Different processes have been postulated to be important drivers for insular biodiversity. The seminal equilibrium theory of island biogeography (ETIB) emphasizes the roles of area affecting extinction and of isolation affecting colonization (MacArthur & Wilson, 1963), and the importance of these factors has received ample support by many macroecological studies (e.g. Kreft et al., 2008; Triantis et al., 2012; Weigelt & Kreft, 2013). Climate and environmental heterogeneity also exert strong influence on insular biodiversity (Kreft et al., 2008; Hortal et al., 2009; Cabral et al., 2014). Recently, the importance of geo-climatic processes and time has been highlighted (Whittaker & Fernández-Palacios, 2007; Losos & Ricklefs, 2010; Lomolino et al., 2010; Weigelt et al., 2016).

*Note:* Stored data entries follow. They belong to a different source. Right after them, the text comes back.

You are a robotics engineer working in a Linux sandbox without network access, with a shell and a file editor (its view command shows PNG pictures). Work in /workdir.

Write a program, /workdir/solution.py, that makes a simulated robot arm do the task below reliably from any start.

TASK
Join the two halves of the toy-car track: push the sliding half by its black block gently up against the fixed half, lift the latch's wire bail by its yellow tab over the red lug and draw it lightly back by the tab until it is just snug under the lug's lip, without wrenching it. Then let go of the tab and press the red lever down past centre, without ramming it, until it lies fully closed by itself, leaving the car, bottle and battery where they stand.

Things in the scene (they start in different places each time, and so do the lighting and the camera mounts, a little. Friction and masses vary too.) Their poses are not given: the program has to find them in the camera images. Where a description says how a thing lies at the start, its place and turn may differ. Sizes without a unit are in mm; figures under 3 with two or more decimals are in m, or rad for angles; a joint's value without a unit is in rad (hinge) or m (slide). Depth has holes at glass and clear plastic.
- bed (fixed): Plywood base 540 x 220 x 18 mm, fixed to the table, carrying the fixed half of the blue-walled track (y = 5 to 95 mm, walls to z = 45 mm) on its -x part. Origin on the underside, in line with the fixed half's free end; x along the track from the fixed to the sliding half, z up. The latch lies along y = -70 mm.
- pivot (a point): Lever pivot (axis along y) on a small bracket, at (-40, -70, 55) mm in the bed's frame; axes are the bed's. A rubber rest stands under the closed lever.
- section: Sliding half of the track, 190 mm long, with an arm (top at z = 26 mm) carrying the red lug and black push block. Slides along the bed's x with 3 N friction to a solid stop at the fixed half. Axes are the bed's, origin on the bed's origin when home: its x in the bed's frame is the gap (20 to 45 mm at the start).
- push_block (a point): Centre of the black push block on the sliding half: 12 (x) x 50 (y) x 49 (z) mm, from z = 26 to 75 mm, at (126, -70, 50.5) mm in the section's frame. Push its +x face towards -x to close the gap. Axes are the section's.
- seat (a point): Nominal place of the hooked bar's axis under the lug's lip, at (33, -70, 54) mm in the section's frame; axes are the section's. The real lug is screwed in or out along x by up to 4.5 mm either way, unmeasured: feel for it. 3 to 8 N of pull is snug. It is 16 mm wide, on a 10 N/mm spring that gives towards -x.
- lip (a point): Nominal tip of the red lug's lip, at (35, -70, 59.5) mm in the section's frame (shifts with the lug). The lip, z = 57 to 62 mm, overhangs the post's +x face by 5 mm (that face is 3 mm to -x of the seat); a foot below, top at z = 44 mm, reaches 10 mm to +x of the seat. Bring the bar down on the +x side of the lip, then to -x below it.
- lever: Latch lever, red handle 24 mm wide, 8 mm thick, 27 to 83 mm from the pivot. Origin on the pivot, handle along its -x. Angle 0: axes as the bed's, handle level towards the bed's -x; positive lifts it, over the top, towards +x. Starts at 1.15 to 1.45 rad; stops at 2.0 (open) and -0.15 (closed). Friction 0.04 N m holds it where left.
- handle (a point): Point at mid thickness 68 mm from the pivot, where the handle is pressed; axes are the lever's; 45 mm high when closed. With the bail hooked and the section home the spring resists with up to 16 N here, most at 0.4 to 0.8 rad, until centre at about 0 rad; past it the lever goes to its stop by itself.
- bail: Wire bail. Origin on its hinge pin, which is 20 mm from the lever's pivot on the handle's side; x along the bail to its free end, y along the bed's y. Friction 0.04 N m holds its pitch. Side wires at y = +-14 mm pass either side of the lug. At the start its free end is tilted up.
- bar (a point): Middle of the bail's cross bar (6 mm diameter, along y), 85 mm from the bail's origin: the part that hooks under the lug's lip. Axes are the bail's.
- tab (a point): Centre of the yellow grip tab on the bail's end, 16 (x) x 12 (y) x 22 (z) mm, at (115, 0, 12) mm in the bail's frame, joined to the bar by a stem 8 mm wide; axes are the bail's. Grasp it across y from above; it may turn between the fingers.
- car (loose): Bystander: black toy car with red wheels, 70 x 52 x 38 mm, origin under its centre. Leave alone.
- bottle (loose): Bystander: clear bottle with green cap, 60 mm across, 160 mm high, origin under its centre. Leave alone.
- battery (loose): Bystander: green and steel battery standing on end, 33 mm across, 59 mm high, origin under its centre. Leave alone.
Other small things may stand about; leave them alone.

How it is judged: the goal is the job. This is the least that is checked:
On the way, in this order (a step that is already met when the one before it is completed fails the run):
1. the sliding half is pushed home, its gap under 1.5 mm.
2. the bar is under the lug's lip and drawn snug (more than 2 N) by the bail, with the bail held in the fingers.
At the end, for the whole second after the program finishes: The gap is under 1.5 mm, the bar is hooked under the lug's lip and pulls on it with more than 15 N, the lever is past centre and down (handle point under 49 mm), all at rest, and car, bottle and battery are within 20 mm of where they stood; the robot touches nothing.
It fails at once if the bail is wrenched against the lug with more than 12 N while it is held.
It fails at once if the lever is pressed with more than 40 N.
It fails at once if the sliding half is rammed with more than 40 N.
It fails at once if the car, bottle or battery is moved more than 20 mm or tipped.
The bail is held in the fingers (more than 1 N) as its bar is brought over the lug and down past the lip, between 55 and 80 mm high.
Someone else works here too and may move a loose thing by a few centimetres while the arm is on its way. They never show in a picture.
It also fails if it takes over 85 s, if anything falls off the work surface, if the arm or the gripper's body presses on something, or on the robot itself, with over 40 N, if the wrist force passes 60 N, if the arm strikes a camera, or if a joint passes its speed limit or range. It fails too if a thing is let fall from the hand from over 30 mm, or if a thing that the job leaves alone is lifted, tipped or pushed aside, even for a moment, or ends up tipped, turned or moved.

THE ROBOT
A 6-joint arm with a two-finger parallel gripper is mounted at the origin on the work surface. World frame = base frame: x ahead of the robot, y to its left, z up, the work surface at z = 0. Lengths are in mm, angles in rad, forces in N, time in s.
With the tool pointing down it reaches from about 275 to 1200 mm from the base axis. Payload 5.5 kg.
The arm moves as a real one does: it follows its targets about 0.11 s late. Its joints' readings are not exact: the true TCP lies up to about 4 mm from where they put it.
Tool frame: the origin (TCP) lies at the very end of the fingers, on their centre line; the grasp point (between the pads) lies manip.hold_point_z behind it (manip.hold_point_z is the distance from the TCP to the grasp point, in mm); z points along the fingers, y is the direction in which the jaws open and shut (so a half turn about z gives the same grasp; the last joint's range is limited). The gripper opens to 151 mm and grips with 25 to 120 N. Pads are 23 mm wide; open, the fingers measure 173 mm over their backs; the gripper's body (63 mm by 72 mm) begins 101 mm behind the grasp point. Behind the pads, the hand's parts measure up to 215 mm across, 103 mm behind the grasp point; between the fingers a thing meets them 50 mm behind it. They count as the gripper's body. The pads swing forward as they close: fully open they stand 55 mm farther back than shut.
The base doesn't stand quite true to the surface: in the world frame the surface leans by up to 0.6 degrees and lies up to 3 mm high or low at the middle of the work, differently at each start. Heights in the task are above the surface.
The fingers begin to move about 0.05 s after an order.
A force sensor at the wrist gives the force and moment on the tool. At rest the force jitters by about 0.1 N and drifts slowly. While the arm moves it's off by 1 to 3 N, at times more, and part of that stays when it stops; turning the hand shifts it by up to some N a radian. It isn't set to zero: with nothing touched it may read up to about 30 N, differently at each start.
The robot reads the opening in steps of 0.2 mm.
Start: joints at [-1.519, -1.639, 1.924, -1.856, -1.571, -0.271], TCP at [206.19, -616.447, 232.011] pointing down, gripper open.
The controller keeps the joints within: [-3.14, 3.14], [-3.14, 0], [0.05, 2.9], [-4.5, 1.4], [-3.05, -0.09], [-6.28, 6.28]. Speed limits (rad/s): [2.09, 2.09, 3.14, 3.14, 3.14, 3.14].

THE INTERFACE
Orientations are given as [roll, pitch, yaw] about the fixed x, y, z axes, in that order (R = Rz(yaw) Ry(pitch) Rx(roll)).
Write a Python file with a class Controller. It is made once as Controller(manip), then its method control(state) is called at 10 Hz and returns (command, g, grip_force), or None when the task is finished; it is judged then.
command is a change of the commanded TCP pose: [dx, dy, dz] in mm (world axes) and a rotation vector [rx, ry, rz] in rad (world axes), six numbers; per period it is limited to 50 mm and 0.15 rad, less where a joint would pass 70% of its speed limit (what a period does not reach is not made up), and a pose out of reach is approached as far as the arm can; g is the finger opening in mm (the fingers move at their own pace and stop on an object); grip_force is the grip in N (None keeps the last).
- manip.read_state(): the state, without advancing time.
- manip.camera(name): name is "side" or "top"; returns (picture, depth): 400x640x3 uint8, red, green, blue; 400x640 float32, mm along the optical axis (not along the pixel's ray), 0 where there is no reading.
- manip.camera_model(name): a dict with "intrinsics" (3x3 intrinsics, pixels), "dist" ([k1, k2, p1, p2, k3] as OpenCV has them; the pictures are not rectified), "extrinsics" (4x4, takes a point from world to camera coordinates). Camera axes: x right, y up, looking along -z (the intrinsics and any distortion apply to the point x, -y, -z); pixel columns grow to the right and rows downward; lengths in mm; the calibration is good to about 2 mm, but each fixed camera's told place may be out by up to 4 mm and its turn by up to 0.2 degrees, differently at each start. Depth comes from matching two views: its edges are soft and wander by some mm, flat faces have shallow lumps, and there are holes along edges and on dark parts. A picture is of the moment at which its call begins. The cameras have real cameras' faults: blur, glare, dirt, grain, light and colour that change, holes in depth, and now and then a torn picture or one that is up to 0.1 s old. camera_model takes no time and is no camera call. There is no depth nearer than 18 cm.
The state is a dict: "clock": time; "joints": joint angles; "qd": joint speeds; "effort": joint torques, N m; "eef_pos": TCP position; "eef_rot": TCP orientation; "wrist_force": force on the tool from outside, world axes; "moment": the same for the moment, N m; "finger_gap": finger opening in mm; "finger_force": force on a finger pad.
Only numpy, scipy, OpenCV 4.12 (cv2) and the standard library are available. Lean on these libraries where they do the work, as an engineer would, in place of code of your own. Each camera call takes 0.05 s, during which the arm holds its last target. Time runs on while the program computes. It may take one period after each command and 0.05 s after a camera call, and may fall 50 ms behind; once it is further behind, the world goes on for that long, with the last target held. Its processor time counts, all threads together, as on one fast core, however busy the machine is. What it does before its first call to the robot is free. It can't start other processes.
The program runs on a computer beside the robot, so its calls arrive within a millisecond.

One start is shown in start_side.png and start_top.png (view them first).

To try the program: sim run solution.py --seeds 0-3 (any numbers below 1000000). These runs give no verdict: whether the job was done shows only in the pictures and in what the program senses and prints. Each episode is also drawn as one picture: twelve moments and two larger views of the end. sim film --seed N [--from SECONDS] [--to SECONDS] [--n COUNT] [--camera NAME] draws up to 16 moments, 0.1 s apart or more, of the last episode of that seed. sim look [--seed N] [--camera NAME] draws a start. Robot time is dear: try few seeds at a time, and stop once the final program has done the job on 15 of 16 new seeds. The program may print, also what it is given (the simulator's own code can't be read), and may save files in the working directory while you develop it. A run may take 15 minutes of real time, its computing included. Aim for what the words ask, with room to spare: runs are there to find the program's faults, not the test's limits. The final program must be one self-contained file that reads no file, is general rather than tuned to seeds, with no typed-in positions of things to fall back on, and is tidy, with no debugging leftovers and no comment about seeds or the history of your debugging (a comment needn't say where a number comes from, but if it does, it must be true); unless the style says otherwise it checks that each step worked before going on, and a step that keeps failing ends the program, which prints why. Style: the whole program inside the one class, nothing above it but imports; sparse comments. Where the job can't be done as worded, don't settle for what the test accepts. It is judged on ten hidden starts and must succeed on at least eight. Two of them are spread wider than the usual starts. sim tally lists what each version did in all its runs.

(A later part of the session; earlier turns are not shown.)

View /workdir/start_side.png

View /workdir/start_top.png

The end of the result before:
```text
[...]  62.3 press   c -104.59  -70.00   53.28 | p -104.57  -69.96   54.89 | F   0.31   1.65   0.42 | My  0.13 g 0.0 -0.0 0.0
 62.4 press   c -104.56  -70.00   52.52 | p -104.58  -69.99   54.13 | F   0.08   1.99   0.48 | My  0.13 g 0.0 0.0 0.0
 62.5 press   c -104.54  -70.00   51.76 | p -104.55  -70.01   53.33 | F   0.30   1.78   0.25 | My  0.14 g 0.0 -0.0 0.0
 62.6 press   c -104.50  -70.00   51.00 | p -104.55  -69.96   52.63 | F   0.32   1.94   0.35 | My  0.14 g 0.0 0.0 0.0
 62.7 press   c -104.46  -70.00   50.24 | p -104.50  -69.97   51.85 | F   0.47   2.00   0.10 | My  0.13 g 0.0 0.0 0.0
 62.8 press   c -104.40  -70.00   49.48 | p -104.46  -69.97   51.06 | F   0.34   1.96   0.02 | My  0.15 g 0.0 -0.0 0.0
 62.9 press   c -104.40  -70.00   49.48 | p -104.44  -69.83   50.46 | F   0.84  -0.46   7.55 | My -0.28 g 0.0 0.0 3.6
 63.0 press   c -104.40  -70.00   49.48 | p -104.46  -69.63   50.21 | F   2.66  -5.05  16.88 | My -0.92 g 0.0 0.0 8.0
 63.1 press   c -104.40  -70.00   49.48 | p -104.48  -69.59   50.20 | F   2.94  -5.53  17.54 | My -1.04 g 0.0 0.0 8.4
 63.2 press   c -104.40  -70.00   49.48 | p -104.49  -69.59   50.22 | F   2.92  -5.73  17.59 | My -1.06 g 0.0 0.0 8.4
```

In particular, species richness and endemism depend on island age, geological ontogeny, and Pleistocene sea-level changes (Whittaker et al., 2008; Borregaard et al., 2016, Weigelt et al., 2016). Speciation is influenced by speciation mode as well as island area, isolation, and environmental heterogeneity (Whittaker et al., 2008; Kisel & Barraclough, 2010; Rosindell & Phillimore, 2011). These factors and associated processes are summarized by the General Dynamic Model of Island Biogeography (GDM), which assumes a humped trajectory of area, elevation, and environmental heterogeneity over a simplified life span and ontogeny typical of many oceanic islands (Whittaker et al., 2008). The GDM predicts humped temporal trends of species richness, endemic richness, colonization, extinction, and speciation rates (predictions recently updated by Borregaard et al., 2016). Therefore, a mechanistic model focusing on insular biodiversity dynamics should generate those patterns alongside patterns at lower ecological levels, such as species-abundance distributions (Ulrich et al., 2010) and species-area relationships (e.g. Triantis et al., 2012).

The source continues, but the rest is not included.